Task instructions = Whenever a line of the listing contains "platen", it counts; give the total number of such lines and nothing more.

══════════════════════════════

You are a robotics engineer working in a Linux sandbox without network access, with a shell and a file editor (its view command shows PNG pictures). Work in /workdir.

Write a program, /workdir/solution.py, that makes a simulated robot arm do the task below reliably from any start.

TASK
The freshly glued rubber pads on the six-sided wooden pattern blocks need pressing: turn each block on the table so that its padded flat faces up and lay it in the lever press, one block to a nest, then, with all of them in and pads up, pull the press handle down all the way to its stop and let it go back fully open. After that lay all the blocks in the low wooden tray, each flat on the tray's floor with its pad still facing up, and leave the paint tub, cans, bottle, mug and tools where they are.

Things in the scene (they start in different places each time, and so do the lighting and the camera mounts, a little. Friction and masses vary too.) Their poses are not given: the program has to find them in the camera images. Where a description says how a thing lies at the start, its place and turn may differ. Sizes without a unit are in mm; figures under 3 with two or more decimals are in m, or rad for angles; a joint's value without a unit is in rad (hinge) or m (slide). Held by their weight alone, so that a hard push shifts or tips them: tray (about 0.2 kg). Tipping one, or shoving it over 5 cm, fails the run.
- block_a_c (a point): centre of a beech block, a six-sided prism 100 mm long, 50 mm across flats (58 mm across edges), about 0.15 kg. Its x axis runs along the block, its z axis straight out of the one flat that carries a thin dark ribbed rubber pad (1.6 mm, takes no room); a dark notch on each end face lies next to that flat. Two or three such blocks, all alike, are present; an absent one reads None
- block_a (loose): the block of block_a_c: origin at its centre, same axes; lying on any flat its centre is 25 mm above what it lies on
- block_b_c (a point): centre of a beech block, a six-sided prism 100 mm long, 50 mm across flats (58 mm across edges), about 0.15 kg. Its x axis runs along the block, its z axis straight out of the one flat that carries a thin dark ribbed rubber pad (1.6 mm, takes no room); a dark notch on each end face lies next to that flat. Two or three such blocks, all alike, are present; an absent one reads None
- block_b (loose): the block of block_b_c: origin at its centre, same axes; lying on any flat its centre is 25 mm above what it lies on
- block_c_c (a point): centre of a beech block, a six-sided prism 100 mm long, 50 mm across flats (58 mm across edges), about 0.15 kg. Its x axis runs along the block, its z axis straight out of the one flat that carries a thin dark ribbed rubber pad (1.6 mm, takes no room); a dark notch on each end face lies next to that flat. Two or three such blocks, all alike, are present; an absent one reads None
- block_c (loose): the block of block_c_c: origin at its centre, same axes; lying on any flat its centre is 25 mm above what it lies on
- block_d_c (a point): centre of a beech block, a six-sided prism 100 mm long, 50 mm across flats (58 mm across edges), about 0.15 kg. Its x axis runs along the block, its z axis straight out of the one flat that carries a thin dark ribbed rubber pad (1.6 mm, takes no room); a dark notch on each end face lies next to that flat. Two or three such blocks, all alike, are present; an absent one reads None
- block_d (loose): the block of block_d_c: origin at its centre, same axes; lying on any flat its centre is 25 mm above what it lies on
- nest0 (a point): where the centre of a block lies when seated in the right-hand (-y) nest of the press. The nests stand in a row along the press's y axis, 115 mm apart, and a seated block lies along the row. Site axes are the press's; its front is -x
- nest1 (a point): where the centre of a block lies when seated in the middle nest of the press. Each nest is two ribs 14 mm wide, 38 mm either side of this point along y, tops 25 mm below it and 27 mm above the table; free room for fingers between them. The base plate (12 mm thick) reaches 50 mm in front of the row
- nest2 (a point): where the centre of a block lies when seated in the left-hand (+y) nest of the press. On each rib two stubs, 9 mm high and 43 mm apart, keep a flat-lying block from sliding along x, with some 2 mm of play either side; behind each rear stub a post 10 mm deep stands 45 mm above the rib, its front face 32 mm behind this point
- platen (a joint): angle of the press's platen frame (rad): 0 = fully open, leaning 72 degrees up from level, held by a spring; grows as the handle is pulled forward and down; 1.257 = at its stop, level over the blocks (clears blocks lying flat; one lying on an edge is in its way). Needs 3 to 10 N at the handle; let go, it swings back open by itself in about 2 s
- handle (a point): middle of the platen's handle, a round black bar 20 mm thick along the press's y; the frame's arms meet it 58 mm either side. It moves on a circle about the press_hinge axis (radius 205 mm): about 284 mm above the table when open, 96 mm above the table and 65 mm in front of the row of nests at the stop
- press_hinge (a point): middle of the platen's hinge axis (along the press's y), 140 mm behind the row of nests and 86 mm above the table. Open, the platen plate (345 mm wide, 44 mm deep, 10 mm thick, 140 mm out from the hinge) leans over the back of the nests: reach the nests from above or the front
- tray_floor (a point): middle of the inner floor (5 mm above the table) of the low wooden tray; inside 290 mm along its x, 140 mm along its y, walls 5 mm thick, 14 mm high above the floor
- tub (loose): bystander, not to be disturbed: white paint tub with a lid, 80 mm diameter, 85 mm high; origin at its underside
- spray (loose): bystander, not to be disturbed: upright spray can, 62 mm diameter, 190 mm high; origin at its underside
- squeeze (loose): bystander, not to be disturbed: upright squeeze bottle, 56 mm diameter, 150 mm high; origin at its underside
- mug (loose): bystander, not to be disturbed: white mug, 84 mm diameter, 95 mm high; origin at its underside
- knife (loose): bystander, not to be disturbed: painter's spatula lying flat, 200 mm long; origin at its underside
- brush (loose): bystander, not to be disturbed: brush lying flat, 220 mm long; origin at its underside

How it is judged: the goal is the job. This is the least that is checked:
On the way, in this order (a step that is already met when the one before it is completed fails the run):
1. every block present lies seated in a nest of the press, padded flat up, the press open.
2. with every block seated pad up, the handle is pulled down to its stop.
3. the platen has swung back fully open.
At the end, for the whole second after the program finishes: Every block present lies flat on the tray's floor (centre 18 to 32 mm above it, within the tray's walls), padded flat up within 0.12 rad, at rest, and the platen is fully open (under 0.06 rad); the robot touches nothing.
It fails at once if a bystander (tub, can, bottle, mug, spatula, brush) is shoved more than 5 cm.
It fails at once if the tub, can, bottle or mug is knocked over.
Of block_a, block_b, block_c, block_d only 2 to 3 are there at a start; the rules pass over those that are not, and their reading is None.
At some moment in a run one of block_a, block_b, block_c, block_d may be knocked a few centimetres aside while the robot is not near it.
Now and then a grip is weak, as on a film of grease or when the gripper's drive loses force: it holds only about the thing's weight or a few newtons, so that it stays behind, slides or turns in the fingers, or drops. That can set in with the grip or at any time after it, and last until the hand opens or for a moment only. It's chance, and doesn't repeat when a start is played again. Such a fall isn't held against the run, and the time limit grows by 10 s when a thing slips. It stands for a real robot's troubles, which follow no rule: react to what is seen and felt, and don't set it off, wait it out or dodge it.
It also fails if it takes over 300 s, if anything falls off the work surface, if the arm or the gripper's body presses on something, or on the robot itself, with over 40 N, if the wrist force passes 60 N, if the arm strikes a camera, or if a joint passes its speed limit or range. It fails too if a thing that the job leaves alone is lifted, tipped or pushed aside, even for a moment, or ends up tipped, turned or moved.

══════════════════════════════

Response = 5